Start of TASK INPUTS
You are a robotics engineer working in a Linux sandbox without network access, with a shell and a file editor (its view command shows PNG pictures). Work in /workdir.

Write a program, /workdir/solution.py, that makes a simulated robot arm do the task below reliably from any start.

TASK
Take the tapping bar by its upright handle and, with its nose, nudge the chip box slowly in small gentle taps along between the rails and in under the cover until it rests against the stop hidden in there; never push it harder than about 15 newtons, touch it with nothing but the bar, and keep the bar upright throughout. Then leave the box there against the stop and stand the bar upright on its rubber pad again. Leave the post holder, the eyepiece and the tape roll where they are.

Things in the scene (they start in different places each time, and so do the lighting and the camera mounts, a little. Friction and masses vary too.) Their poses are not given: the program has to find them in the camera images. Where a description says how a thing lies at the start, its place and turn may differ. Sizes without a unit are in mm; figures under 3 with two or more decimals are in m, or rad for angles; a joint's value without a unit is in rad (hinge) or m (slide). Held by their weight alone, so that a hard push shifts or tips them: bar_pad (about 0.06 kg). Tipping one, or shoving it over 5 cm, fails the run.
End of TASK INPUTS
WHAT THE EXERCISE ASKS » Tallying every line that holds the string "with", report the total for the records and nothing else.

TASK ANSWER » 3